Par arrêt du 9 septembre 2020, la chambre criminelle de la Cour de cassation vient de se prononcer sur la question de savoir si le fait de conserver le silence sur une élément de son patrimoine est un élément constitutif du délit d'organisation frauduleuse d'insolvabilité.

En l'espèce, lors de la rédaction d'un projet d’état liquidatif, dans le cadre d'une procédure de divorce, l'un des conjoints a omis de déclarer un compte-courant.

Une procédure pénale ayant diligentée, la Cour d'appel de Paris avait considéré, par un arrêt confirmatif, que le délit d'organisation frauduleuse d'insolvabilité était constitué dès lors que le prévenu avait, par son silence, dissimulé un compte courant. La cour d'appel avait en outre considéré que l'intention délictuelle était caractérisée par la sous-évaluation d'un bateau, évalué à 75 000 €, soit 15 000 € de moins que le prix fixé pour une vente deux ans auparavant.

Cependant, le délit d'insolvabilité est défini par l’article 314-7 du code pénal.

Or, cet article dispose  que "le fait, par un débiteur, même avant la décision judiciaire constatant sa dette, d'organiser ou d'aggraver son insolvabilité soit en augmentant le passif ou en diminuant l'actif de son patrimoine, soit en diminuant ou en dissimulant tout ou partie de ses revenus, soit en dissimulant certains de ses biens, en vue de se soustraire à l'exécution d'une condamnation de nature patrimoniale prononcée par une juridiction répressive ou, en matière délictuelle, quasi délictuelle ou d'aliments, prononcée par une juridiction civile, est puni de trois ans d'emprisonnement et de 45 000 euros d'amende. Commet le même délit le dirigeant de droit ou de fait d'une personne morale qui organise ou aggrave l'insolvabilité de celle-ci dans les conditions définies à l'alinéa précédent en vue de la soustraire aux obligations pécuniaires résultant d'une condamnation prononcée en matière pénale, délictuelle ou quasi délictuelle".

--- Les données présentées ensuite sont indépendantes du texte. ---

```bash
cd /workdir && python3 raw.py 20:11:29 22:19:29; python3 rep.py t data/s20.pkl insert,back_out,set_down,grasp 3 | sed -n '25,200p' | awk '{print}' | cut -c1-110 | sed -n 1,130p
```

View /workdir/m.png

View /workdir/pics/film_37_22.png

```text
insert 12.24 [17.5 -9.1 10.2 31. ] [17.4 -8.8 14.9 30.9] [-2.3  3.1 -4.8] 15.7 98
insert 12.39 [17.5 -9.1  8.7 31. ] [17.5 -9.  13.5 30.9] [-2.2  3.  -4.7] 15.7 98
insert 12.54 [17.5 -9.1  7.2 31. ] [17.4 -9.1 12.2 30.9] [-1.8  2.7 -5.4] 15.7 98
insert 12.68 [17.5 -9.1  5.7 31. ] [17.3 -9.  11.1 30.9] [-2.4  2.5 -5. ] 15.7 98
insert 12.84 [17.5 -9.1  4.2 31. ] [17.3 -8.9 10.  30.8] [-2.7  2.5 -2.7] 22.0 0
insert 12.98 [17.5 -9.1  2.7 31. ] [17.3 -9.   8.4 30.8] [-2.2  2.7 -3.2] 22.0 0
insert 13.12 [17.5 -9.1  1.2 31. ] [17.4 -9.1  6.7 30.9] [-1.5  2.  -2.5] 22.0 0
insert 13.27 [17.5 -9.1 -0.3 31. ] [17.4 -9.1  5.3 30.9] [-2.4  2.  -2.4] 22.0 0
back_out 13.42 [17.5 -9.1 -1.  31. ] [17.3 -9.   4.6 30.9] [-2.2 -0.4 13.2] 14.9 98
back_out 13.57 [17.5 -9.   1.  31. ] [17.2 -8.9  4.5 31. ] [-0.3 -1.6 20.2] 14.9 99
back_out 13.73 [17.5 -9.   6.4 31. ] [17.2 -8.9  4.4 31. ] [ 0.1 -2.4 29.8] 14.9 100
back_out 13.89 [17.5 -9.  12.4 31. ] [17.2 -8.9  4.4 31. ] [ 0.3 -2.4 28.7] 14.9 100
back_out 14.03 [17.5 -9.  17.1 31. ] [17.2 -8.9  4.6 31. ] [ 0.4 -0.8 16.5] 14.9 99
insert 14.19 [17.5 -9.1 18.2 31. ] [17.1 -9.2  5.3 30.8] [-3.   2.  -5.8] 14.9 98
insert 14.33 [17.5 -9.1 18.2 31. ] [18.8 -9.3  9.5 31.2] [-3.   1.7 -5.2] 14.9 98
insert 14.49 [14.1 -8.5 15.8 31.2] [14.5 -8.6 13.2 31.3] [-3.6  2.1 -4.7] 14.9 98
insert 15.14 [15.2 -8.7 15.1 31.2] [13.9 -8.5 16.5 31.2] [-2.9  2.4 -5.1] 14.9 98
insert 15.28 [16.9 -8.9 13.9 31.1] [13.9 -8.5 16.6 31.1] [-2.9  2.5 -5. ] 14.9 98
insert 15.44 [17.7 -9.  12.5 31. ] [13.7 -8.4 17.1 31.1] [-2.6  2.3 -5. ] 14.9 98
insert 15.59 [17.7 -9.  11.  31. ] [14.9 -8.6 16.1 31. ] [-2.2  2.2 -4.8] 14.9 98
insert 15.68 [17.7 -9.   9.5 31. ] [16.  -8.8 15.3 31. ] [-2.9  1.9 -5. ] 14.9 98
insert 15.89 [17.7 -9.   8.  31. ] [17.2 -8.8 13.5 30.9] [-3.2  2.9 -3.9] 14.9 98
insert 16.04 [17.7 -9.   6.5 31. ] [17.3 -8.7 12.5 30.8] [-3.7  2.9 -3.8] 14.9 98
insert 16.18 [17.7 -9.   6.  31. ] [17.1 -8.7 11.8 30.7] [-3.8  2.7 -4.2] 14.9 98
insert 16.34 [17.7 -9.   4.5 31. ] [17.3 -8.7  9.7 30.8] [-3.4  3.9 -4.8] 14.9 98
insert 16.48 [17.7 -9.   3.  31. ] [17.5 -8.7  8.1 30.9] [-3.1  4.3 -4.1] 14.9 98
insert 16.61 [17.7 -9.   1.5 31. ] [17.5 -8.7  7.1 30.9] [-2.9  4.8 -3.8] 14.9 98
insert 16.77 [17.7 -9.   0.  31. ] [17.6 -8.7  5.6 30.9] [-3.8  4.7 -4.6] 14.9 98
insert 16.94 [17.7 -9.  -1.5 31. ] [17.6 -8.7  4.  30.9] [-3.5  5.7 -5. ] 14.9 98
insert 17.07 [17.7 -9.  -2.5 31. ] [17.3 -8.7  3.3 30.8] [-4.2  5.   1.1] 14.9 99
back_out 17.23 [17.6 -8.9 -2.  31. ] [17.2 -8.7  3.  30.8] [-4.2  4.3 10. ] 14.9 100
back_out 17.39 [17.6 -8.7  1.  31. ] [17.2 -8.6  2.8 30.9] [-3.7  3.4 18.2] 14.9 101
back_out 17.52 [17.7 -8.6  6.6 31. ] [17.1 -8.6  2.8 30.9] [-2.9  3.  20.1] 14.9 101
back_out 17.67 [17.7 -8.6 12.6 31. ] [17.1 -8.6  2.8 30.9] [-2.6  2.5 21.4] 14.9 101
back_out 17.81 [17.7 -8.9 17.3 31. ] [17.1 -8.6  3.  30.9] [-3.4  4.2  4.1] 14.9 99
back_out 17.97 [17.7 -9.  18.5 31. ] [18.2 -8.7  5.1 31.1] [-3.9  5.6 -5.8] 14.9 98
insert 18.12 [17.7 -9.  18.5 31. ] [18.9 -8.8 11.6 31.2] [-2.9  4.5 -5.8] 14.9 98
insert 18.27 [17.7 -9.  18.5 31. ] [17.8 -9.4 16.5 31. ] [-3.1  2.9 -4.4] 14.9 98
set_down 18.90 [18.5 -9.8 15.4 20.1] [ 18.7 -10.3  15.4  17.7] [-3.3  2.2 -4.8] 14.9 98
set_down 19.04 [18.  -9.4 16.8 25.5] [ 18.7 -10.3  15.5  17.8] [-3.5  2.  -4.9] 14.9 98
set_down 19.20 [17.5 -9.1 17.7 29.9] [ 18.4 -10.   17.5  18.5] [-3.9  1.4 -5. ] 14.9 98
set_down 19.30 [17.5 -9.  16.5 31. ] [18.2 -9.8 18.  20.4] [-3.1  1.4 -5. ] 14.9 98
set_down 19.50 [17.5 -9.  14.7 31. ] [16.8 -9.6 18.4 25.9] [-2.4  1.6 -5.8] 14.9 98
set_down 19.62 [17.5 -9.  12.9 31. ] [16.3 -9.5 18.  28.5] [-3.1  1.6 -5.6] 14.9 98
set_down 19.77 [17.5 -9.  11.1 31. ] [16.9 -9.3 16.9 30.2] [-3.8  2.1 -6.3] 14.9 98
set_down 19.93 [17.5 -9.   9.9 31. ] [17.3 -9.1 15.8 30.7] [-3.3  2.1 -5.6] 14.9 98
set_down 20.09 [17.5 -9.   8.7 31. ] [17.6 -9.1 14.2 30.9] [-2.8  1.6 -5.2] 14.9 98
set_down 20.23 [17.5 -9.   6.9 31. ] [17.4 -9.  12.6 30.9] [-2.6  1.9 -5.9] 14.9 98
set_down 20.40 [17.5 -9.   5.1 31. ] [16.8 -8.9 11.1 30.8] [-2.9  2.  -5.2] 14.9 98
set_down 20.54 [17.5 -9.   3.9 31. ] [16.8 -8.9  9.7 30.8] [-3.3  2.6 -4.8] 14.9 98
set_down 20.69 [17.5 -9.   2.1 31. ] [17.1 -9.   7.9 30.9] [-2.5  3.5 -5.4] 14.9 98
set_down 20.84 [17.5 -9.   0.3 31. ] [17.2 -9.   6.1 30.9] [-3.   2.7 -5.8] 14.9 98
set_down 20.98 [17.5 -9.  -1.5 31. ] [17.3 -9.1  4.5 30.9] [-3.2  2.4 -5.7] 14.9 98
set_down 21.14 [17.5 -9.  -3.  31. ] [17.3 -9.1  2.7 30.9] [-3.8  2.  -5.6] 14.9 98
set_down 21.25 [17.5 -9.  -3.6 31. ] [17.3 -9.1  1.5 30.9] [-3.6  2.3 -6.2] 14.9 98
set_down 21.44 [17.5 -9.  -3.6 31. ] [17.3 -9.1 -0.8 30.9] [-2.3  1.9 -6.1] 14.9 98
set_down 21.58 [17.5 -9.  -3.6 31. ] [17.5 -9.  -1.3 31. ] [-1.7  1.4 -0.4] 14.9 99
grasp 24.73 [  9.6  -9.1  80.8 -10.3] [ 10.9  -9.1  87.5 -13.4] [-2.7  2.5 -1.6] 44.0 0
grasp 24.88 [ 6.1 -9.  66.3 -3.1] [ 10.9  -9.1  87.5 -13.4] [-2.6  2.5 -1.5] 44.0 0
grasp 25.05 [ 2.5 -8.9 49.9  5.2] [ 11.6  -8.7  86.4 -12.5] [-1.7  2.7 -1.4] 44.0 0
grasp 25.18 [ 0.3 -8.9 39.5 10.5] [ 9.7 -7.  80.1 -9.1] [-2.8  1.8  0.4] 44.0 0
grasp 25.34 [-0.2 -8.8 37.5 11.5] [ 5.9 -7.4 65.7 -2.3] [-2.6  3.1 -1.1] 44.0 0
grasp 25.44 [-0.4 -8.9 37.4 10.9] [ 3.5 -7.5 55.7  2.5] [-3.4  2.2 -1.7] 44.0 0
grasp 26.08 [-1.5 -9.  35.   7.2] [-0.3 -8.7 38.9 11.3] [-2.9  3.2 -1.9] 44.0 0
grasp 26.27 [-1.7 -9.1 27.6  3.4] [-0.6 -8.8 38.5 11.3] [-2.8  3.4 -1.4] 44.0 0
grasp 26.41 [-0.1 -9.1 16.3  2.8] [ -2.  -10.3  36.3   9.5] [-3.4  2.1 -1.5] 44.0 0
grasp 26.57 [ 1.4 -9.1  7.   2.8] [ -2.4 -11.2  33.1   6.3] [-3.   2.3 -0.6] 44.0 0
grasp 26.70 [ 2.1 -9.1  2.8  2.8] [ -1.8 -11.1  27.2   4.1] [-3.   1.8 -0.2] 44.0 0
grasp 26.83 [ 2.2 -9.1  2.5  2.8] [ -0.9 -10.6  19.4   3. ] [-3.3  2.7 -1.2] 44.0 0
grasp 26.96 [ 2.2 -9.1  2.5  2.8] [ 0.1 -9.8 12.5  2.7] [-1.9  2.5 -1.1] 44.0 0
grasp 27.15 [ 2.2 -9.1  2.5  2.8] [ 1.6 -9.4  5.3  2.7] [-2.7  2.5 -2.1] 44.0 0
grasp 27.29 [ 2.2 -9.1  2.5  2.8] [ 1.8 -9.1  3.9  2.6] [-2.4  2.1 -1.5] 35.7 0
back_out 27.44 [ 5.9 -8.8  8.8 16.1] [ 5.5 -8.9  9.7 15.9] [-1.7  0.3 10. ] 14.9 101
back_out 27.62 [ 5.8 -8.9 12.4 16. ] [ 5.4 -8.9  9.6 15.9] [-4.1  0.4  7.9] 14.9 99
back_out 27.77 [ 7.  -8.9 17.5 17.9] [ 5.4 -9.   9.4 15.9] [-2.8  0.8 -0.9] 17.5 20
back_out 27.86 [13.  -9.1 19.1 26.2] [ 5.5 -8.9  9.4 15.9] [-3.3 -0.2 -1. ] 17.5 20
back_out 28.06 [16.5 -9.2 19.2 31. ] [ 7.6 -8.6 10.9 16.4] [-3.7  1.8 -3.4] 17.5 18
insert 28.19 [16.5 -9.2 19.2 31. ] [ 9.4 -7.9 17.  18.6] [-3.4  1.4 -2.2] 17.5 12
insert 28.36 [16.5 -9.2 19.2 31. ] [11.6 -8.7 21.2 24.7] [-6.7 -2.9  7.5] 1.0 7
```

En application de ce texte, la chambre criminelle de la Cour de cassation considère que, "le délit d’organisation frauduleuse d’insolvabilité n’est caractérisé que lorsque les actes poursuivis ont pour objet ou effet d’organiser ou d’aggraver l’insolvabilité de leur auteur", et en déduit que "le silence gardé par une personne sur un élément d’actif de son patrimoine ou la minoration de son évaluation est sans effet sur la solvabilité et ne peut en conséquence caractériser le délit".

Au regard de cette décision, le simple fait de garder le silence sur une partie de ses revenus ou de son patrimoine (et ainsi de les dissimuler à la connaissance d'un créancier), ne permet pas de caractériser une organisation frauduleuse d'insolvabilité, dès lors qu'il n'est pas rapporté la preuve que cette dissimulation a pour effet d'organiser ou d'aggraver l'insolvabilité de celui qui garde le silence.